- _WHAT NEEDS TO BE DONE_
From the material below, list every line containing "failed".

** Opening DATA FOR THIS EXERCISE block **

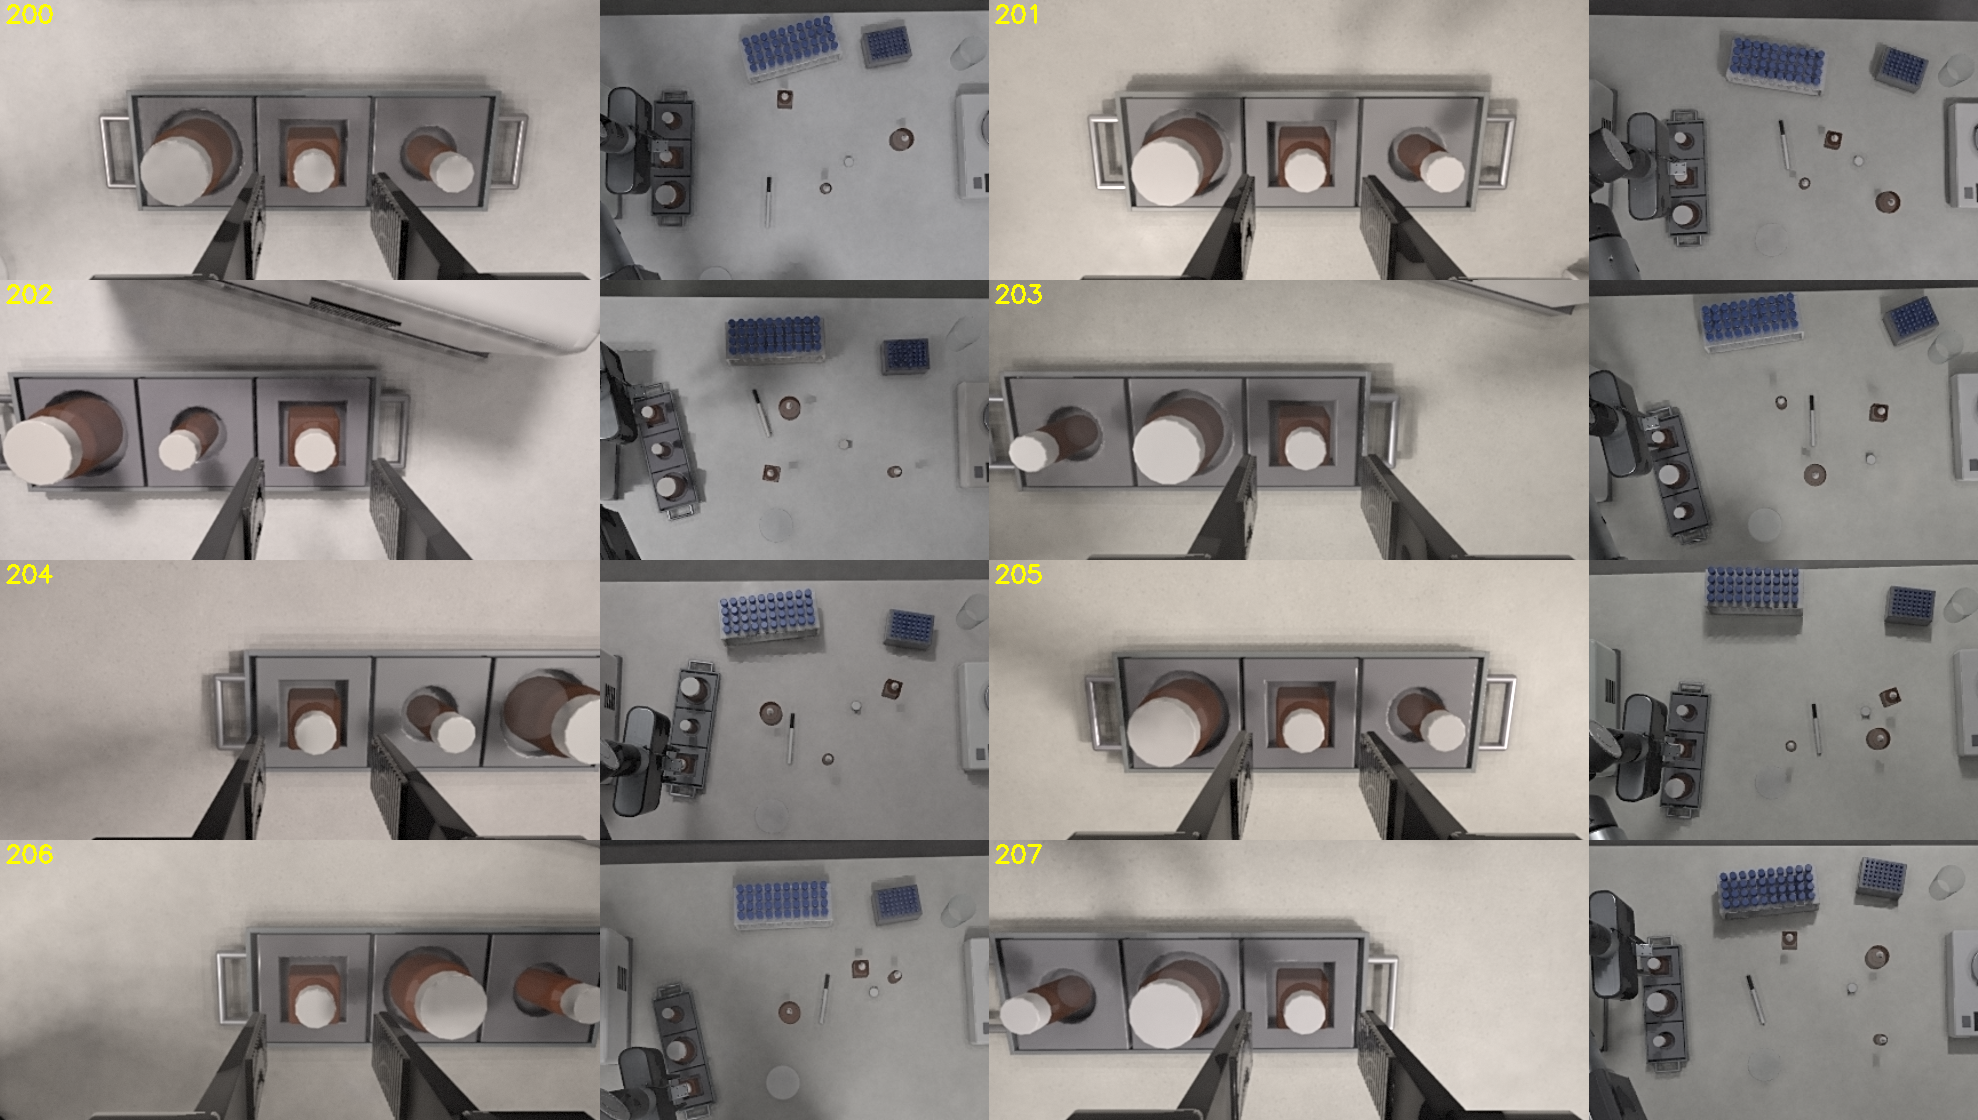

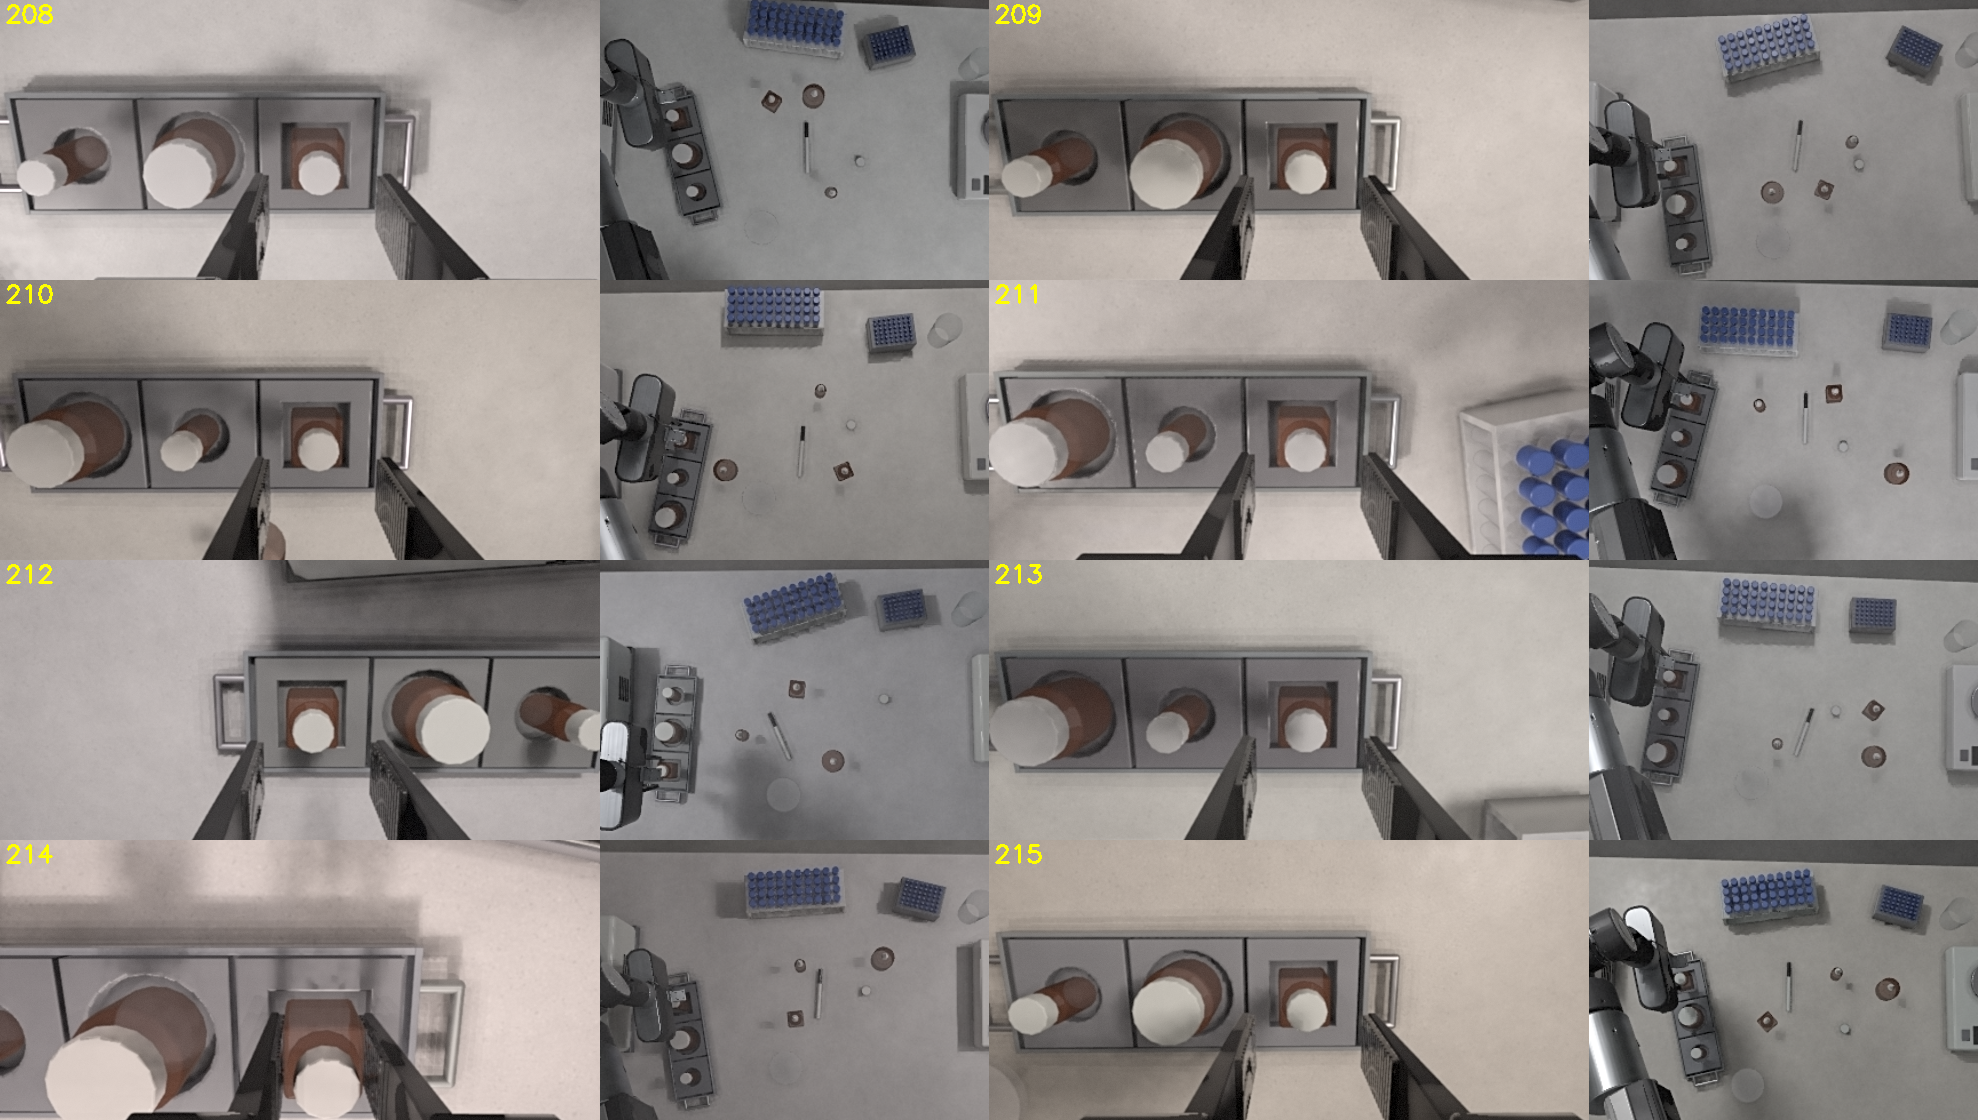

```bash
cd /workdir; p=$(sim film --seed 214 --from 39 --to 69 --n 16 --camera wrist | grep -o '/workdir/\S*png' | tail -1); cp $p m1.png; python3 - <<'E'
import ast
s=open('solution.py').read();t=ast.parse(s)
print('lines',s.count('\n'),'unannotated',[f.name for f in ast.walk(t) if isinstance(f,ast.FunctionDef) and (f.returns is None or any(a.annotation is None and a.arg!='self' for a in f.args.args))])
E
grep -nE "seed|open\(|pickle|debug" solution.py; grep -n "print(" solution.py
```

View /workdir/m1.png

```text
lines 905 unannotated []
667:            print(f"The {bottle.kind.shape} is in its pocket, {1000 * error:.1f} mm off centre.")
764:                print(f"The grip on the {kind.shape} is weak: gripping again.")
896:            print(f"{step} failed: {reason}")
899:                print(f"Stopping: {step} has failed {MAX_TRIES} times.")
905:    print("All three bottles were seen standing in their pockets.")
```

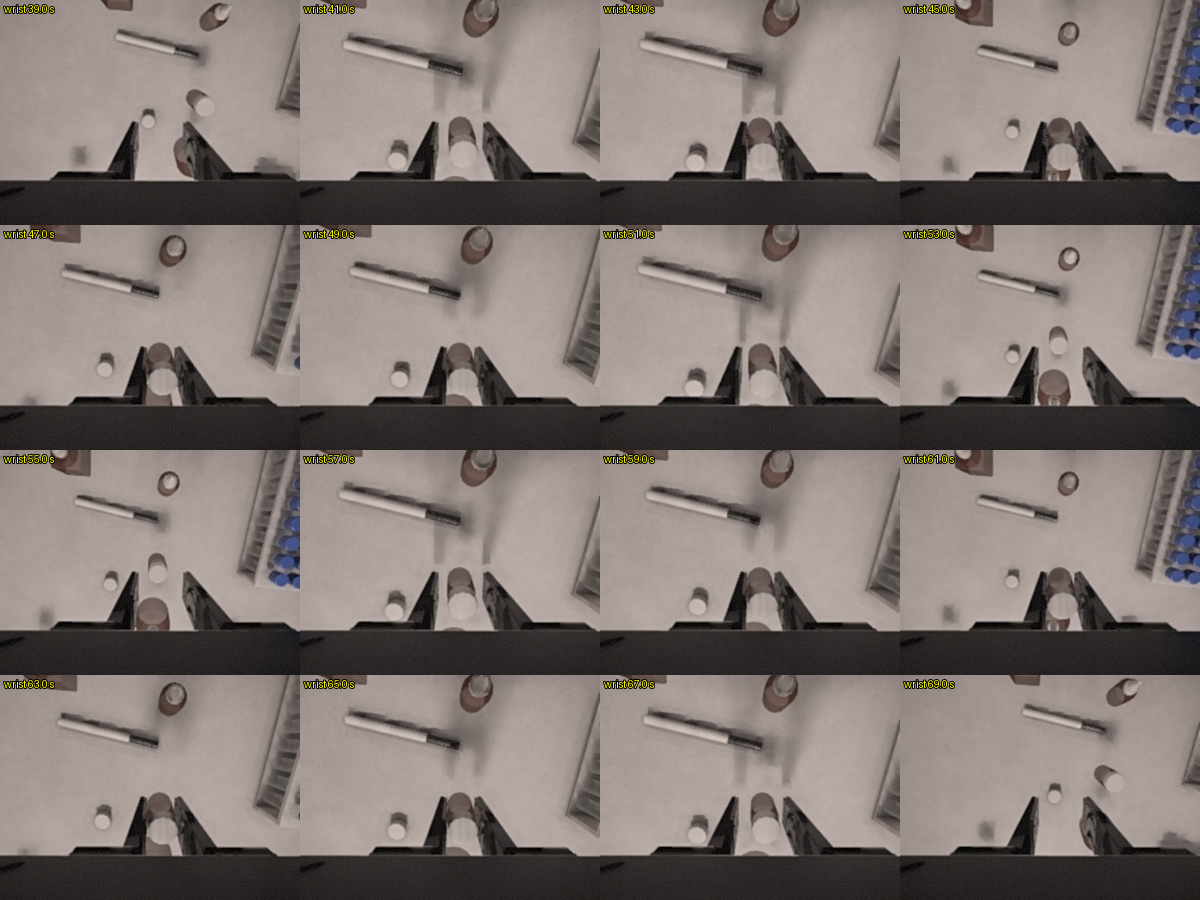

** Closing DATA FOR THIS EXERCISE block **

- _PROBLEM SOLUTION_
896:            print(f"{step} failed: {reason}")
899:                print(f"Stopping: {step} has failed {MAX_TRIES} times.")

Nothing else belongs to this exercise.